Mais cette quête de perfection peut devenir épuisante. Elle crée de la culpabilité, de la frustration et parfois même un sentiment d’échec permanent. Un parent fatigué peut se reprocher d’avoir élevé la voix. Une mère peut culpabiliser de manquer un moment important. Un père peut avoir le sentiment de ne pas être assez présent.

Or, les enfants n’ont pas besoin de parents irréprochables. Ils ont besoin d’adultes sincères, capables d’aimer sans condition, de reconnaître leurs erreurs et de leur montrer qu’il est normal de ne pas être parfait.

Les erreurs font aussi partie de l'éducation 

Il arrive à tous les parents de perdre patience, de mal réagir ou de prendre une mauvaise décision. Cela ne fait pas d’eux de mauvais parents.

Au contraire, les imperfections peuvent devenir des occasions précieuses d’apprentissage. Lorsqu’un parent reconnaît qu’il s’est trompé et présente des excuses à son enfant, il lui transmet une leçon essentielle : on peut faire des erreurs sans perdre sa valeur.

Un enfant n’a pas besoin de grandir dans un univers sans faille. Il a besoin de comprendre que les relations humaines sont faites de maladresses, de réparations, de dialogue et d’amour.

La présence vaut plus que la perfection 

Dans le quotidien souvent chargé des familles, beaucoup de parents s’inquiètent de ne pas consacrer assez de temps à leurs enfants.
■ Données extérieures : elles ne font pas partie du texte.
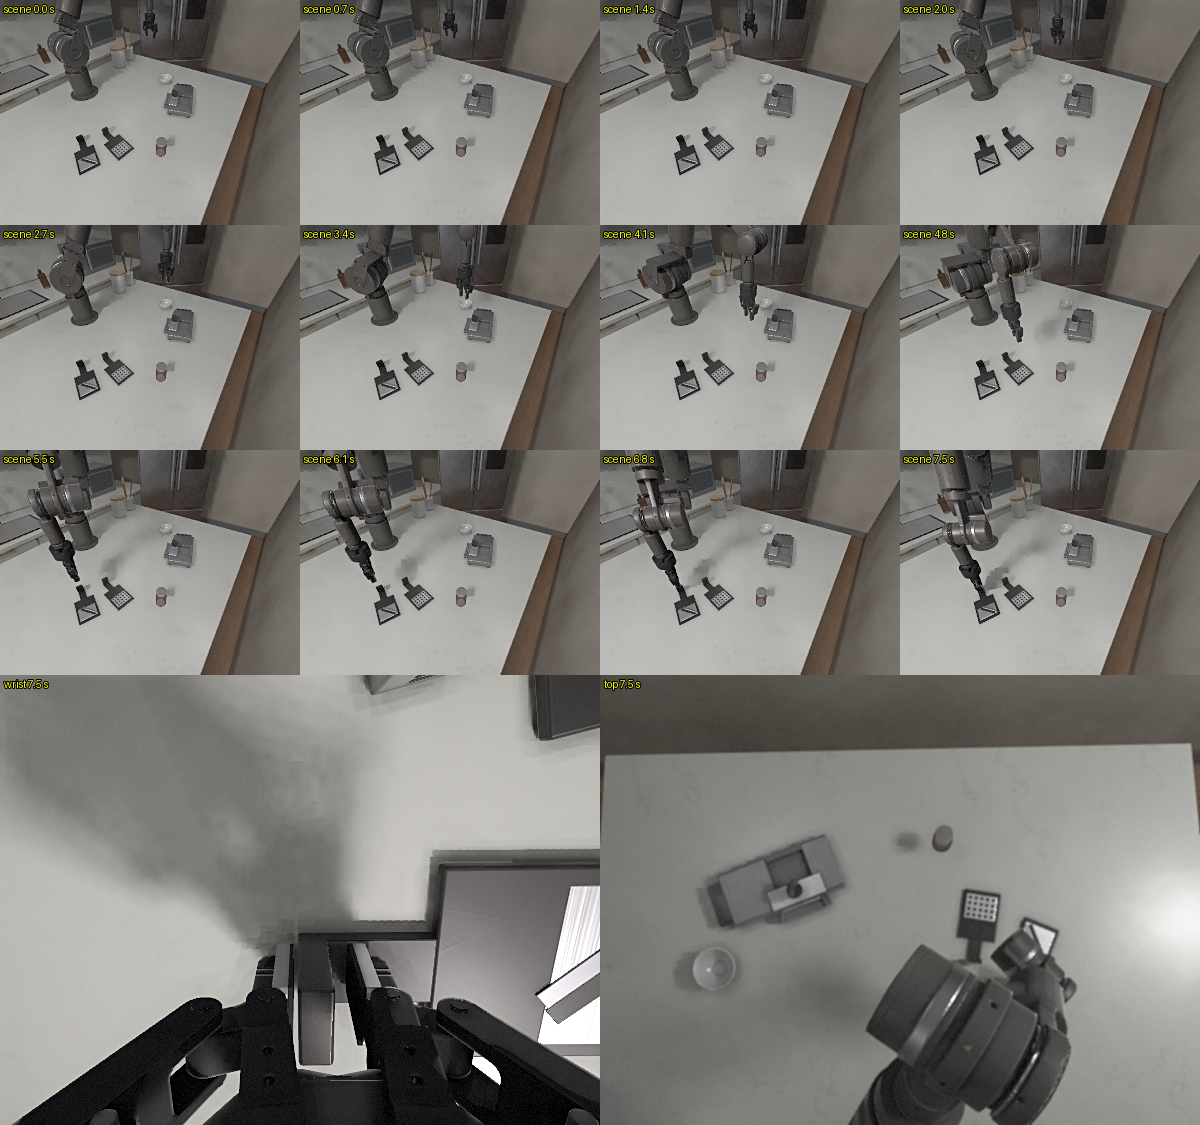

Cependant, ce qui marque réellement un enfant n’est pas toujours la quantité de temps passée ensemble, mais la qualité de cette présence.

Quelques minutes d’écoute sincère, un repas partagé sans distraction, une discussion avant de dormir, un mot rassurant après une journée difficile peuvent avoir bien plus d’impact qu’une présence physique sans attention réelle.

Les enfants se souviennent rarement des parents qui faisaient tout parfaitement. Ils se souviennent de ceux qui étaient là quand ils avaient peur, de ceux qui les consolaient, les encourageaient et les faisaient rire.

Accepter ses limites 

Être parent, c’est aussi accepter que l’on ne peut pas tout contrôler. On ne peut pas empêcher toutes les peines, éviter tous les échecs ou résoudre tous les problèmes de ses enfants.

Accepter ses limites, ce n’est pas renoncer. C’est reconnaître que l’éducation est un chemin, parfois semé de doutes, d’ajustements et de remises en question.

Les parents qui acceptent de ne pas tout savoir donnent également à leurs enfants un modèle précieux : celui d’un adulte humble, authentique et capable d’évoluer.

La parentalité n’est pas une performance. C’est une relation vivante, qui se construit jour après jour. Il n’existe pas de recette parfaite pour élever un enfant. Chaque famille invente son propre équilibre, avec ses forces, ses fragilités, ses habitudes et ses valeurs.

Finalement, être un bon parent, ce n’est pas tout réussir. C’est aimer suffisamment pour continuer à avancer, même imparfaitement. C’est offrir à son enfant un espace où il se sent aimé, écouté, respecté et en sécurité.

Et c’est peut-être cela, au fond, la plus belle définition d’un bon parent.